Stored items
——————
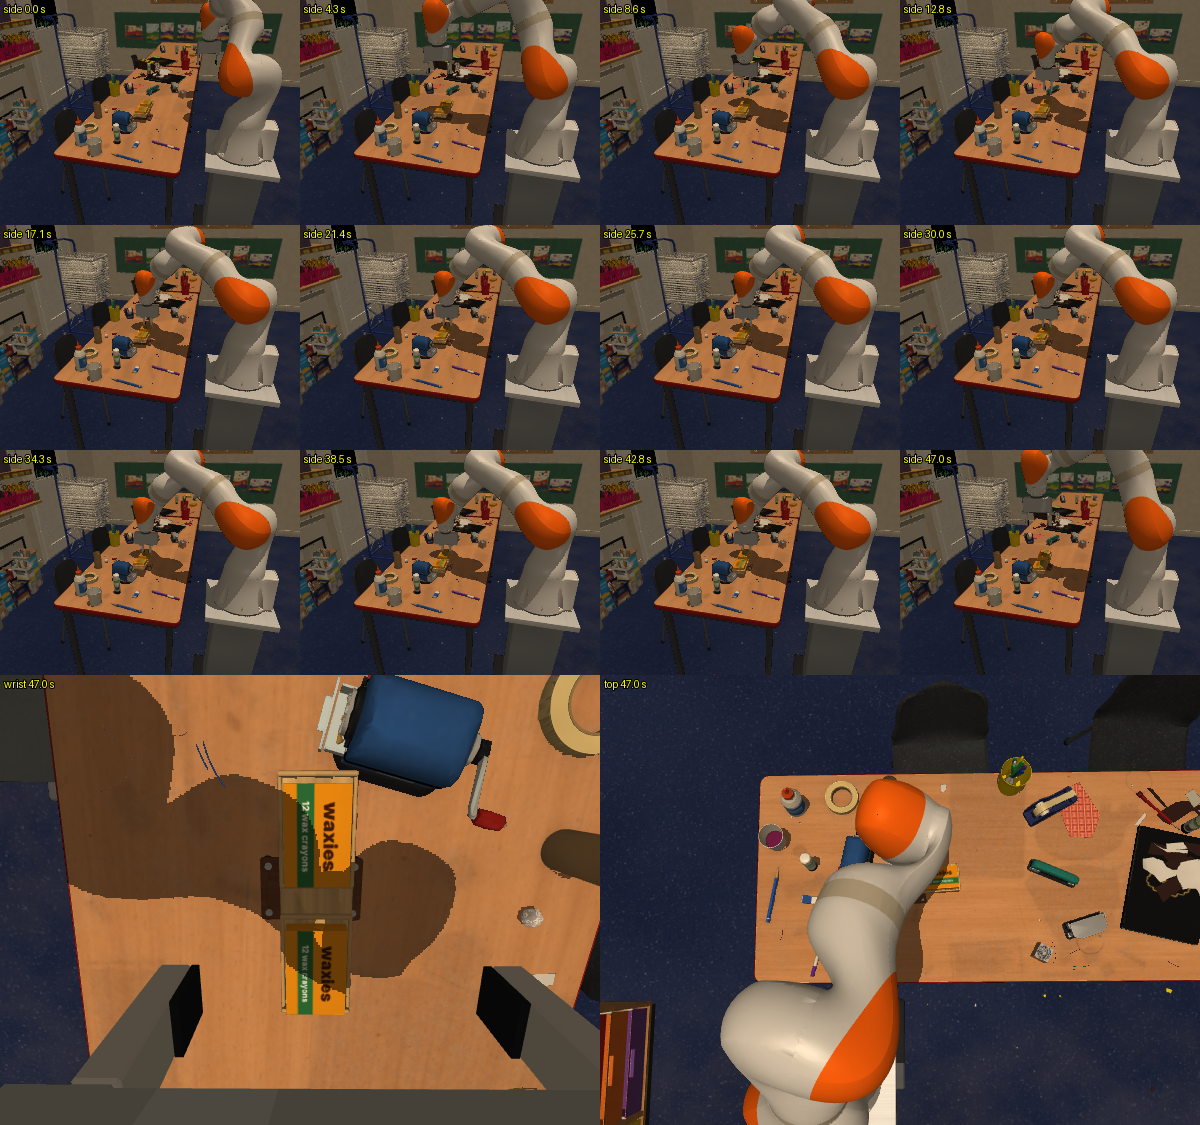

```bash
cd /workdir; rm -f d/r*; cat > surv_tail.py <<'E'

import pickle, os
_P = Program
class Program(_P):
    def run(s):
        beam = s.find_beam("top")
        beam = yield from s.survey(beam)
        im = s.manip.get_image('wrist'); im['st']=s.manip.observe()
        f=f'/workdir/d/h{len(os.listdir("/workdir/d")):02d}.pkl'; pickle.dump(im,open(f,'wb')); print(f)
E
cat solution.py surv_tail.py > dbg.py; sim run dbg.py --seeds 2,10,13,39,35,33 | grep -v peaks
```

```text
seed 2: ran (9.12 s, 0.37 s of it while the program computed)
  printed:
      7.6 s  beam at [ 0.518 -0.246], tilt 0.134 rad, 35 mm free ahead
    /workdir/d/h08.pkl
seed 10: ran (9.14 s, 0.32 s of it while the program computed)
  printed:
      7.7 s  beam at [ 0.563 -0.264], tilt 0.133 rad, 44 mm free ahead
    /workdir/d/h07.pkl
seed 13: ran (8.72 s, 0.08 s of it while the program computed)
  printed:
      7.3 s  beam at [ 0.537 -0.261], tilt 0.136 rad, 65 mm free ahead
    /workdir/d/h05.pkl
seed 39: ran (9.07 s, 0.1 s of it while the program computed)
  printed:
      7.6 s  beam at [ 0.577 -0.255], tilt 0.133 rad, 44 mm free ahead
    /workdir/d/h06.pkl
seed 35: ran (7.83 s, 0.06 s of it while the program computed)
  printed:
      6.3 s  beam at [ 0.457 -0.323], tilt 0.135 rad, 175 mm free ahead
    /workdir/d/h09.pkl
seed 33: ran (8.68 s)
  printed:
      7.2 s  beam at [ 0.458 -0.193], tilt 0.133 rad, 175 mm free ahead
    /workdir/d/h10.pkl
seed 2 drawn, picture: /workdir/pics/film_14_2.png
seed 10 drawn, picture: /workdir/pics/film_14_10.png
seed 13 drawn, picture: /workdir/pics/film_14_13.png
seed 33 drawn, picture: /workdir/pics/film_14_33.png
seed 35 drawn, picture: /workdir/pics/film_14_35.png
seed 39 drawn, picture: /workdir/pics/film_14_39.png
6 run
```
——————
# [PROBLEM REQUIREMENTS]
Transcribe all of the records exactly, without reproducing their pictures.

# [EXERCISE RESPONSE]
```bash
cd /workdir; rm -f d/r*; cat > surv_tail.py <<'E'

import pickle, os
_P = Program
class Program(_P):
    def run(s):
        beam = s.find_beam("top")
        beam = yield from s.survey(beam)
        im = s.manip.get_image('wrist'); im['st']=s.manip.observe()
        f=f'/workdir/d/h{len(os.listdir("/workdir/d")):02d}.pkl'; pickle.dump(im,open(f,'wb')); print(f)
E
cat solution.py surv_tail.py > dbg.py; sim run dbg.py --seeds 2,10,13,39,35,33 | grep -v peaks
```

```text
seed 2: ran (9.12 s, 0.37 s of it while the program computed)
  printed:
      7.6 s  beam at [ 0.518 -0.246], tilt 0.134 rad, 35 mm free ahead
    /workdir/d/h08.pkl
seed 10: ran (9.14 s, 0.32 s of it while the program computed)
  printed:
      7.7 s  beam at [ 0.563 -0.264], tilt 0.133 rad, 44 mm free ahead
    /workdir/d/h07.pkl
seed 13: ran (8.72 s, 0.08 s of it while the program computed)
  printed:
      7.3 s  beam at [ 0.537 -0.261], tilt 0.136 rad, 65 mm free ahead
    /workdir/d/h05.pkl
seed 39: ran (9.07 s, 0.1 s of it while the program computed)
  printed:
      7.6 s  beam at [ 0.577 -0.255], tilt 0.133 rad, 44 mm free ahead
    /workdir/d/h06.pkl
seed 35: ran (7.83 s, 0.06 s of it while the program computed)
  printed:
      6.3 s  beam at [ 0.457 -0.323], tilt 0.135 rad, 175 mm free ahead
    /workdir/d/h09.pkl
seed 33: ran (8.68 s)
  printed:
      7.2 s  beam at [ 0.458 -0.193], tilt 0.133 rad, 175 mm free ahead
    /workdir/d/h10.pkl
seed 2 drawn, picture: /workdir/pics/film_14_2.png
seed 10 drawn, picture: /workdir/pics/film_14_10.png
seed 13 drawn, picture: /workdir/pics/film_14_13.png
seed 33 drawn, picture: /workdir/pics/film_14_33.png
seed 35 drawn, picture: /workdir/pics/film_14_35.png
seed 39 drawn, picture: /workdir/pics/film_14_39.png
6 run
```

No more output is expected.